The first guided bombs were used in the Second World War. The Americans used them in Vietnam, and we used them in the Falklands. Just how old are the Russian jets?
 
They developed plenty of weapon types that should be able to do this. Think of the Soviet surface-to-air systems that gave Gary Powers a horrible fright and, together with their air-to-air systems, forced the USAF and USN to completely change how they did air warfare over North Vietnam. The USSR also fielded anti-ship guided missiles as far back as smashing an Israeli warship in 1956, and their ATGWs gave the Israelis a lot of pain in 1973. Everyone saw the newer ATGWs in use in Lebanon and Syria, often very effectively.

BUT. I looked up a very detailed electronics industry database today to check my impression that they don't really make microprocessors or microcontrollers. Answer - they make fewer semiconductors of any kind than Austria. There's production for some funny niche things on very old process node sizes (65nm is cutting edge there, most is micron plus), and the scale is tiny. They have some interesting designs but they are made by TSMC on 28nm and even if the Taiwanese would take their money they'd be at the back of a massive queue including the whole world's automotive industry.

I imagine the radiofrequency or optoelectronic analogue components are very special and there's a Soviet legacy sector that does that, but if you want production in volume you need a wider semi industry, and the problem might not be the magic laser eye but the rest of the system behind it that drives the control surfaces or whatever.

It's possible they've either been unwilling to spend the money importing the silicon, unwilling to give away what it was going into, waiting for promised indigenous or allied sources to stand up, or maybe the major (US, ROK, ROC, EU) suppliers have been rationing how much capacity they're willing to give them?
As I understand it the Russians have the manufacturing capacity to build most of the more basic microprocessors and microcontrollers and other critical components used in military equipment. The stuff for the civilian market however is all imported.

Older Russian CPUs are based on a purely domestic design, but newer ones are licensed derivatives of SPARC, MIPS, ARM, or RISC-V.
 
Surely there is a demand for electronics in civilian products? Many of these things are duel use even if they are not military standard. Lasers and optoelectronic sensors have industrial applications.

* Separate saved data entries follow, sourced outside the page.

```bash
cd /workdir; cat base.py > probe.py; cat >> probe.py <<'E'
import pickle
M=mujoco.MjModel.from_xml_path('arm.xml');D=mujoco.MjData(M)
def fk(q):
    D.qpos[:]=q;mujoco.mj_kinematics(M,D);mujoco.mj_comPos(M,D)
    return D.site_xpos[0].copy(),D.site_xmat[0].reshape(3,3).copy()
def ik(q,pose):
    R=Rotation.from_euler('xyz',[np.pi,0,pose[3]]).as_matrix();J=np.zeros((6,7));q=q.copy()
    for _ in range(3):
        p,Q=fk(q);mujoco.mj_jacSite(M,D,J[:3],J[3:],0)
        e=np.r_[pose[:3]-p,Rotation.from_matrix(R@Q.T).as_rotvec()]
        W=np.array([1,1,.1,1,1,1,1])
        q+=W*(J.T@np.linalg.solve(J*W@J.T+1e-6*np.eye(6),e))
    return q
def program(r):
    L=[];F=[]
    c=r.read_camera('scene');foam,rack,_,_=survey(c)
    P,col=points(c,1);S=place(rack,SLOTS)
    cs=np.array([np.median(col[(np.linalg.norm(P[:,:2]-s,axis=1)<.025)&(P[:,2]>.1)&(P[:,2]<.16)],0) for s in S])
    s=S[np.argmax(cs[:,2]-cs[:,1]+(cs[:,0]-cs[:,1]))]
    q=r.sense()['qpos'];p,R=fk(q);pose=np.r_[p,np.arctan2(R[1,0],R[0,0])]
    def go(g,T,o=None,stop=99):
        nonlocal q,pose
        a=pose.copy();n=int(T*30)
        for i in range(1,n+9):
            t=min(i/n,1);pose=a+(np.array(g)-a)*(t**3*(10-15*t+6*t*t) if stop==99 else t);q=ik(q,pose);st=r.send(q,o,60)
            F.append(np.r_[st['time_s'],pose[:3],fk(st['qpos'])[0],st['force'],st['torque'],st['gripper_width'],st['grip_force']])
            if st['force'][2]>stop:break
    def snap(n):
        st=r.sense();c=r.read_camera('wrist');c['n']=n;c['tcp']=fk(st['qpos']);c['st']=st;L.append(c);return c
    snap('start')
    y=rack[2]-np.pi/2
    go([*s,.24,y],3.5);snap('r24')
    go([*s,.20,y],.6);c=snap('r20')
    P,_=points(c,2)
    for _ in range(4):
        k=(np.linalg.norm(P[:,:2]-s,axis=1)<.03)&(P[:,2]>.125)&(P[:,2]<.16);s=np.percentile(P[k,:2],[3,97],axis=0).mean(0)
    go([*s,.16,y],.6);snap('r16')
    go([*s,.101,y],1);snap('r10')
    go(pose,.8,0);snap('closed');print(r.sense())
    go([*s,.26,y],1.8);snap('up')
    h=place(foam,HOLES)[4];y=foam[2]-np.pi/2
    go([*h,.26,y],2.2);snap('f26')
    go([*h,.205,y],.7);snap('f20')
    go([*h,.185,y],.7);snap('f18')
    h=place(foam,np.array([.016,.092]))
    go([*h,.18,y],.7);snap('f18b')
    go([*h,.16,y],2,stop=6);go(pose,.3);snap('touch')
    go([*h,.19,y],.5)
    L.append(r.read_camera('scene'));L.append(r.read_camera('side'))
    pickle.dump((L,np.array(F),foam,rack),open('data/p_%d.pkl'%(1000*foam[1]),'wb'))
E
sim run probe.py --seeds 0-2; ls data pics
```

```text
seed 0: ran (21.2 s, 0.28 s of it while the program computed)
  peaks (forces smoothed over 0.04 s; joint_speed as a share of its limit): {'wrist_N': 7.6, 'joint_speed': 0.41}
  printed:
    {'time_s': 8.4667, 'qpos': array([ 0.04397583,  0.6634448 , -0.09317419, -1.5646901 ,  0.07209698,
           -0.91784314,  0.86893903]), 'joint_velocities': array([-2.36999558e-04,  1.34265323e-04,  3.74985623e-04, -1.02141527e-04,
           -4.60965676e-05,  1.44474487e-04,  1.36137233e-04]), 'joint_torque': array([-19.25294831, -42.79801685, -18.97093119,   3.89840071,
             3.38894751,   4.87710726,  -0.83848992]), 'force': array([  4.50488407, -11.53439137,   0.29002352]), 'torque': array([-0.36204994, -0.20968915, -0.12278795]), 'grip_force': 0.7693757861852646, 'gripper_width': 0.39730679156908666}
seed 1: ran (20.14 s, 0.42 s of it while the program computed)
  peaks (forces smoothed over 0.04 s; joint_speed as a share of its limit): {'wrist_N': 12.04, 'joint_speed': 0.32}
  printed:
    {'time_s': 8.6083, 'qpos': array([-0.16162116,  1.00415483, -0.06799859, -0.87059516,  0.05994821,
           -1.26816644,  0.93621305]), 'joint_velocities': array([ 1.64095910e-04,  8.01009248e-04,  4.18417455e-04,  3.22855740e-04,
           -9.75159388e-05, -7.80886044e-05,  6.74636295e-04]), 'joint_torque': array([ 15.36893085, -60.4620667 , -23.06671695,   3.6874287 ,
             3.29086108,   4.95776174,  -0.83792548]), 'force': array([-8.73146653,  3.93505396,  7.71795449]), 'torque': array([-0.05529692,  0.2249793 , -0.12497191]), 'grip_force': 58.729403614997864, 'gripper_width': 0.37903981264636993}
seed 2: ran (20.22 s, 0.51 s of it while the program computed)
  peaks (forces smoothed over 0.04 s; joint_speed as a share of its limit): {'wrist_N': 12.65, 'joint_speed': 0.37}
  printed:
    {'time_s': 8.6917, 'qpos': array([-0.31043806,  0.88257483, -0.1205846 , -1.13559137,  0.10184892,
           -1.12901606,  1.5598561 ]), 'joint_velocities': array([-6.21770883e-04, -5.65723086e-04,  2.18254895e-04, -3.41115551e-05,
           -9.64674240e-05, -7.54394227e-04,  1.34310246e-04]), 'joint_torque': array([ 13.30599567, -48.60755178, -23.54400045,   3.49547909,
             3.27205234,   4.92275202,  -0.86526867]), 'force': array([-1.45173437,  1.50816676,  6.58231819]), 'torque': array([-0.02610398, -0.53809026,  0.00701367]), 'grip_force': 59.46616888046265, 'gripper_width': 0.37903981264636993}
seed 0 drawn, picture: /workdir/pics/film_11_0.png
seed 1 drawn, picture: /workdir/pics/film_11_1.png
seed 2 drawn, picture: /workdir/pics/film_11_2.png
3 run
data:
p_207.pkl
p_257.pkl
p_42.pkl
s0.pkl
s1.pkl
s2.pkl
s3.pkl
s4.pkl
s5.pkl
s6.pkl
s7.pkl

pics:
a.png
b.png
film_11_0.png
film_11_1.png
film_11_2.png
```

Yes - but why would you buy some sporky thing when the best is available and damned cheap?

 
Surely there is a demand for electronics in civilian products? Many of these things are duel use even if they are not military standard. Lasers and optoelectronic sensors have industrial applications.
Like most other countries, the Russians import most of their consumer electronics from China.

The first guided bombs were used in the Second World War. The Americans used them in Vietnam, and we used them in the Falklands. Just how old are the Russian jets?
Is every jet in the RAF capable of using every weapon in the RAF inventory? I don't think so. Stuff has to be integrated, that costs money, and in the case of older planes it often makes more sense from a cost basis to just use up the remaining life in older planes with a more limited capability than to spend money on upgrading old kit.